Local leaders, authorities, and militia members can use the systems to fabricate population movements or exaggerate the number of people displaced – usually in collusion with staff members of aid organisations.
“This may lead to the allocation of aid in areas where it is either not needed, or less needed,” the review notes. “Consequently, vulnerable populations remain excluded and under-assisted and potential benefit is lost.”
The UN’s Zorrilla said humanitarian organisations have improved their alert systems in recent months by introducing a process whereby data is more thoroughly analysed.
Some IDPs who spoke to the authors reported having to pay bribes to be registered for aid, while those registered for support may receive reduced amounts, or no aid at all, the review says.
Distrust between communities and relief workers has been particularly pronounced in the Ebola-affected areas of Beni and Butembo, where vast sums of money have been pumped into a single space, amplifying many of the underlying corruption risks described in the report.
Interviewees told the review’s authors that vehicles belonging to staff of the Ebola response had been rented at “exceptionally” high prices, with cost negotiations sidelined for fast operationality. Military escorts had also been established “at very high costs”, the authors were told.
Failed checks and balances
The failure of existing systems to detect corruption and SEA have allowed both to flourish, the draft review concludes.
The authors were told that aid workers tasked with evaluating project implementation are paid bribes to submit assessments that hide both corruption and poor performance.
The review also notes that some of the corrupt practices appeared “audit proof” – the technique, for example, of “ghost” recipients is too hard to check. Those involved in audit processes could also potentially manipulate the results, the document states.

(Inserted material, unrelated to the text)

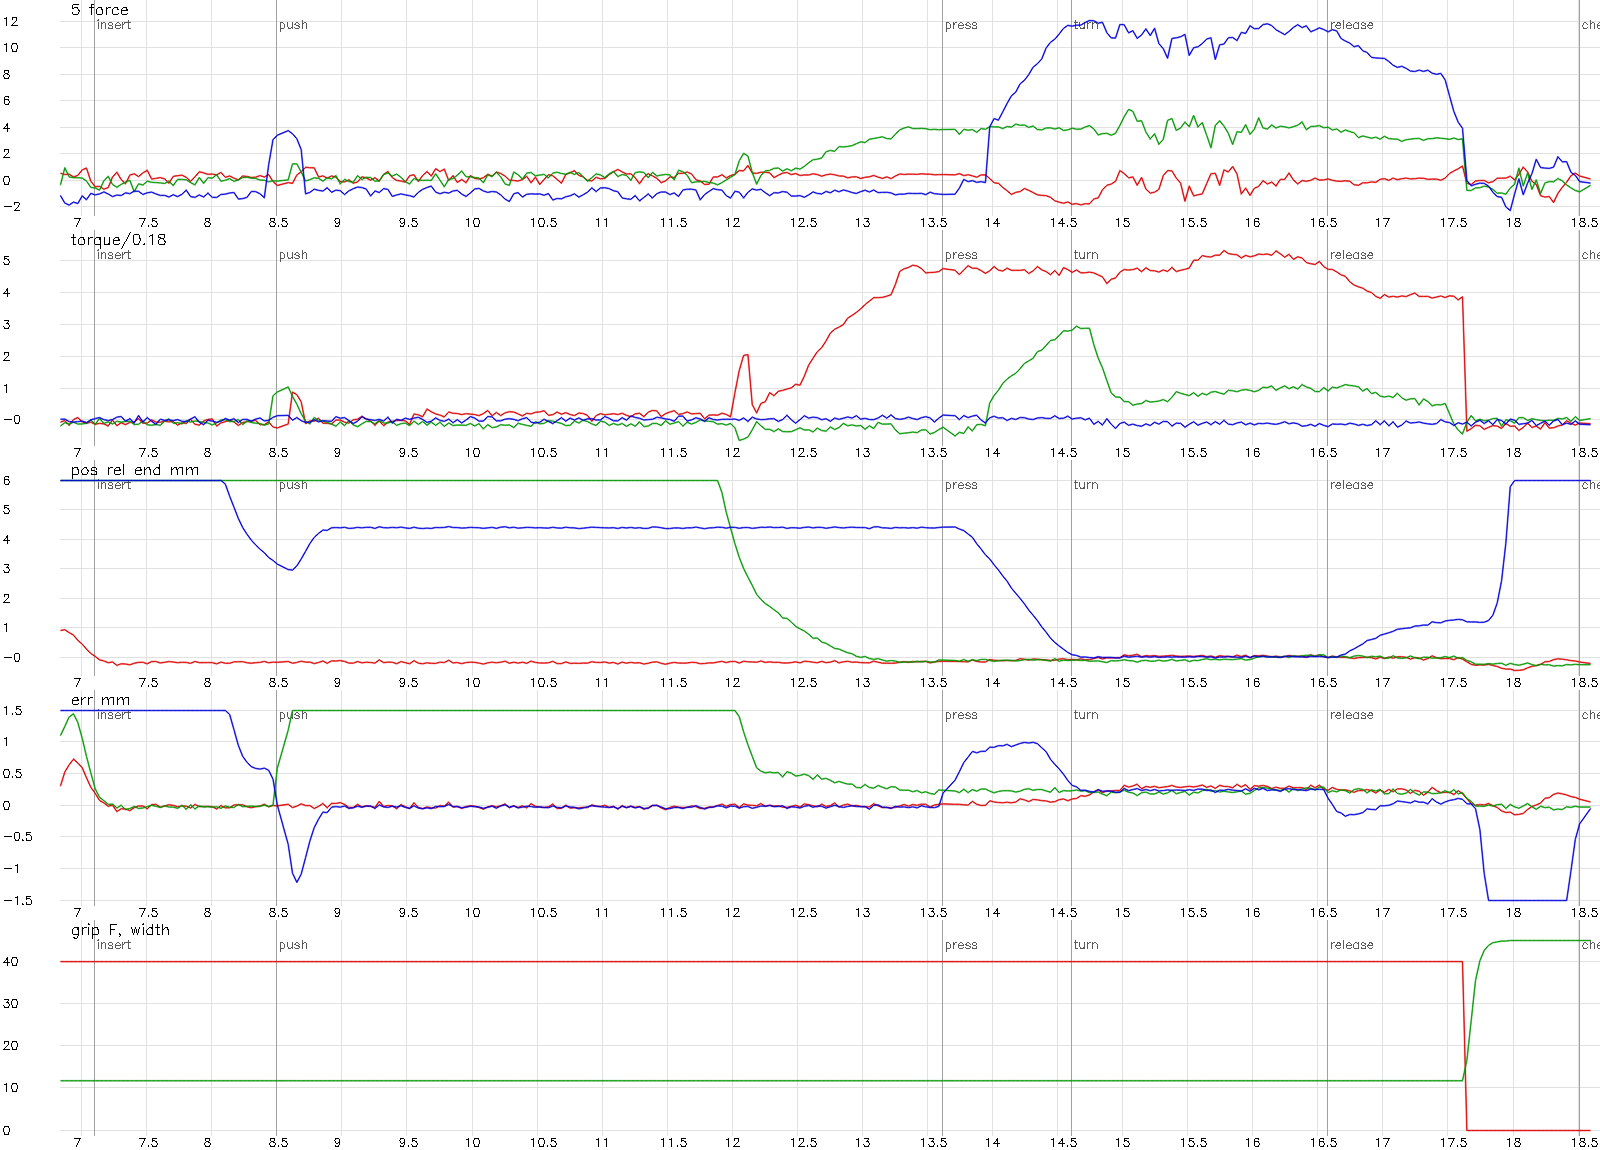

Members of aid groups, meanwhile, described fraud reporting processes “as cumbersome and time-consuming”, with some lacking a dedicated compliance and anti-fraud department.
Despite recent improvements in information sharing – including the joint anti-fraud taskforce formed after the Mercy Corps case – the review’s authors note that organisations still don’t talk openly about attempted and confirmed cases of corruption.
“There are too many vested interests; it's a hugely complex industry.”
Short funding cycles from donors, and an emphasis on speed – in the form of rapid response programmes – have “weakened” the overall quality of response and increased the opportunity for aid funds to be diverted, the review states.
Communities, meanwhile, have built in-depth knowledge of the response mechanisms aid groups have used over the years, while the aid groups themselves often lack understanding of the local context and power dynamics.
Majid, of the London School of Economics, said the corruption described in the report would require far more than “technical fixes” to solve. “There are too many vested interests; it's a hugely complex industry,” he said.
John Githongo, a Kenyan anti-corruption campaigner, said the “exploitation of the most vulnerable members of the population” was the most “disconcerting” finding of the review, which he read for TNH. He said DFID was courageous for having commissioned it, but added: “the real courage, of course, will be in doing something about it.”
Additional reporting from Ben Parker in Geneva.